Les visiteurs du temple Sensoji à Tokyo bénéficient d’une brume rafraîchissante lors d’une canicule en août 2025. Photo : Issei Kato/Reuters

« Cette influence naturelle a diminué d’ici 2025 », a-t-il déclaré. « La température mondiale que nous avons observée en 2025 donne donc une image plus claire du réchauffement sous-jacent. »

Selon Copernic, le premier mois de 2025 a été le mois de janvier le plus chaud jamais enregistré, tandis que mars, avril et mai ont chacun été les deuxièmes plus chauds pour cette période de l'année.

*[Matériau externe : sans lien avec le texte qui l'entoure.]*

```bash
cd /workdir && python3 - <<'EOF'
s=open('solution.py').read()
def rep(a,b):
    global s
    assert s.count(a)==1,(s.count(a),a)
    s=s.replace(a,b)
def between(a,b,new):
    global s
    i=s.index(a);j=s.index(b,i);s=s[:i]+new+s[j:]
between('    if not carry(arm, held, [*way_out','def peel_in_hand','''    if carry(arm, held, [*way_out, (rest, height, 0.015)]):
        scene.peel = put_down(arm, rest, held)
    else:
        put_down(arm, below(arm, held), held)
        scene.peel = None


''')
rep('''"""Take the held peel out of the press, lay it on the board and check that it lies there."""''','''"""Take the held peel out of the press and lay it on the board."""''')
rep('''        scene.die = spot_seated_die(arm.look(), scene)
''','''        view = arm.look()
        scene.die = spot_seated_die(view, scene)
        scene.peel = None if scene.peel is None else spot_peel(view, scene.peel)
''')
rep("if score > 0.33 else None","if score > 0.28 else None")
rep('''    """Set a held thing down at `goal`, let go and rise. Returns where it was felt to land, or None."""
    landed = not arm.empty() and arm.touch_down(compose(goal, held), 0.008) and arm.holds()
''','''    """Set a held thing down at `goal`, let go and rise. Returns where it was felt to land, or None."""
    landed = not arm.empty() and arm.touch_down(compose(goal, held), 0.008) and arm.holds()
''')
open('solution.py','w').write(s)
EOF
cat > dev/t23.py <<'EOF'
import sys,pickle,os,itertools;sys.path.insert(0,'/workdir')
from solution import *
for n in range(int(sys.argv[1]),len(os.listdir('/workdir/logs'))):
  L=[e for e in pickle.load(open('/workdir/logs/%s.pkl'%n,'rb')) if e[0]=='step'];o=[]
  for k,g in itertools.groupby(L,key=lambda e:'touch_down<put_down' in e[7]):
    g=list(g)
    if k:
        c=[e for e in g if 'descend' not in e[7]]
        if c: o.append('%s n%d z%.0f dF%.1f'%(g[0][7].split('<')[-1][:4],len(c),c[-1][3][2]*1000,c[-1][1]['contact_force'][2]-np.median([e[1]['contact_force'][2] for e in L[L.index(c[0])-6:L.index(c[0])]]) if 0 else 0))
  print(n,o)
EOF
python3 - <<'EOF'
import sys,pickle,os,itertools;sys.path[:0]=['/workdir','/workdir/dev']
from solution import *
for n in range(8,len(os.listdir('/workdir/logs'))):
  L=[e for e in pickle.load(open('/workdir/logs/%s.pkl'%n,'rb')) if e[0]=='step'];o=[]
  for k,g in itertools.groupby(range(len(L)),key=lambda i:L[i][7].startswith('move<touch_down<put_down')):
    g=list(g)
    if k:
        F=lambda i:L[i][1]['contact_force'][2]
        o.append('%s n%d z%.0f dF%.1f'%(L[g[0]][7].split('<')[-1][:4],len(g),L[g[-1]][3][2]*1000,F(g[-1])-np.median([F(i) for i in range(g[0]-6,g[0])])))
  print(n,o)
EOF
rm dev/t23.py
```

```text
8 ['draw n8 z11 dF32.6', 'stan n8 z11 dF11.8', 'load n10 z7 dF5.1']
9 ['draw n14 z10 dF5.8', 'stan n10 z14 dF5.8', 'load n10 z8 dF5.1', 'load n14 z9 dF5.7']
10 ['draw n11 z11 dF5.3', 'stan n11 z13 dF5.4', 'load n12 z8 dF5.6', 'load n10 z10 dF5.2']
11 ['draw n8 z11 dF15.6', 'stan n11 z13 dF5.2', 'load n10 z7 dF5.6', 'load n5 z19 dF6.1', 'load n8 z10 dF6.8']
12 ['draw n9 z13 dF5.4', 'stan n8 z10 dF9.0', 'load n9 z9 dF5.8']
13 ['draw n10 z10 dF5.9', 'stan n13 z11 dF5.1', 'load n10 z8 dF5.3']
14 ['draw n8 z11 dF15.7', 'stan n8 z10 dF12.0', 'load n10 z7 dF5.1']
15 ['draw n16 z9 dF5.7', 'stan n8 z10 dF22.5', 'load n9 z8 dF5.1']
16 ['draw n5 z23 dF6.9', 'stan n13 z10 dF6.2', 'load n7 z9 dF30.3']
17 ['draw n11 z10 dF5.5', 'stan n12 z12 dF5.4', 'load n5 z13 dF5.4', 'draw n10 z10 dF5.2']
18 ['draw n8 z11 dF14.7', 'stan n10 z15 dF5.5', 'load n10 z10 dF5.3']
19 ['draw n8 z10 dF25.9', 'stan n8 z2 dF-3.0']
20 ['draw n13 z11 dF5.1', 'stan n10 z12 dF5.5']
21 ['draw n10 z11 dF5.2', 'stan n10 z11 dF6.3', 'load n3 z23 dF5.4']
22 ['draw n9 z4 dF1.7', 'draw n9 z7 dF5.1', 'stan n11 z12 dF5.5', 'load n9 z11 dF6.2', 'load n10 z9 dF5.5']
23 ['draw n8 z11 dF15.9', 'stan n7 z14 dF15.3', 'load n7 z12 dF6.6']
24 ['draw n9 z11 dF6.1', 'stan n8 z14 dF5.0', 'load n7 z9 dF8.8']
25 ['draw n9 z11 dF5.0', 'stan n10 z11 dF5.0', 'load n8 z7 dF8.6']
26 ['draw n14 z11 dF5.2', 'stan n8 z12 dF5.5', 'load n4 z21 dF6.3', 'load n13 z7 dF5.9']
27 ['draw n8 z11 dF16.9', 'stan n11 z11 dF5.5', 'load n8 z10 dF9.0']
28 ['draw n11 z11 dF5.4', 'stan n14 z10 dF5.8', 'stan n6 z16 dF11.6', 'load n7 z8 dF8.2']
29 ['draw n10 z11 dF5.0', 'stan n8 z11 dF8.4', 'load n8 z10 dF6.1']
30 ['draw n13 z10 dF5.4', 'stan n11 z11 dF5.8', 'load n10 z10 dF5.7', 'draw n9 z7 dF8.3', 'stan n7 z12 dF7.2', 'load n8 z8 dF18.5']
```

Les scientifiques ont découvert que tous les mois, à l’exception de février et décembre, étaient plus chauds que le mois correspondant de chaque année avant 2023.

La chaleur anormale est en grande partie le résultat de la pollution par le carbone qui recouvre la Terre, exacerbant la plupart des phénomènes météorologiques extrêmes et menaçant les conditions stables dans lesquelles l’humanité prospère.

Copernic a découvert que les températures dans les océans tropicaux Atlantique et Indien étaient moins extrêmes en 2025 qu’en 2024, mais qu’elles étaient partiellement compensées par des températures plus élevées aux pôles. L'Antarctique a enregistré son année la plus chaude et l'Arctique la deuxième.

La couverture de glace de mer polaire est tombée en février à son plus bas niveau depuis le début des observations par satellite dans les années 1970. Tout au long de l'année, la moitié de la surface de la Terre a connu un nombre de jours supérieur à la moyenne avec un stress thermique au moins « sévère », lorsque les températures étaient supérieures à 32 °C.

Berkeley Earth, une organisation américaine à but non lucratif qui analyse également les températures, estime que 8,5 % de la population mondiale vit dans des zones qui ont connu des températures moyennes annuelles record l'année dernière. Ses scientifiques ont déclaré qu’une chaleur similaire serait probable en 2026.

Bill McGuire, professeur émérite des risques climatiques à l'University College de Londres qui n'a pas participé à l'analyse, a déclaré que les résultats étaient « sombres mais loin d'être une nouvelle inattendue ».

« À toutes fins utiles, la limite de 1,5 degré est désormais morte », a-t-il déclaré. « Quelle que soit la manière dont vous regardez les choses, une dangereuse dégradation du climat s’est produite, mais il y a peu de signes indiquant que le monde est préparé ou même y prête sérieusement attention. »

Les émissions mondiales ont continué d’augmenter une décennie après la signature de l’Accord de Paris, malgré l’essor des énergies renouvelables et les succès régionaux dans l’assainissement des économies sales.

Laurence Rouil, directrice du service Copernicus de surveillance de l'atmosphère, a déclaré que les données de 2025 dressaient un tableau clair montrant que l'activité humaine était toujours le facteur dominant des températures exceptionnelles.

“L'atmosphère nous envoie un message”, a-t-elle déclaré. “Et nous devons écouter.”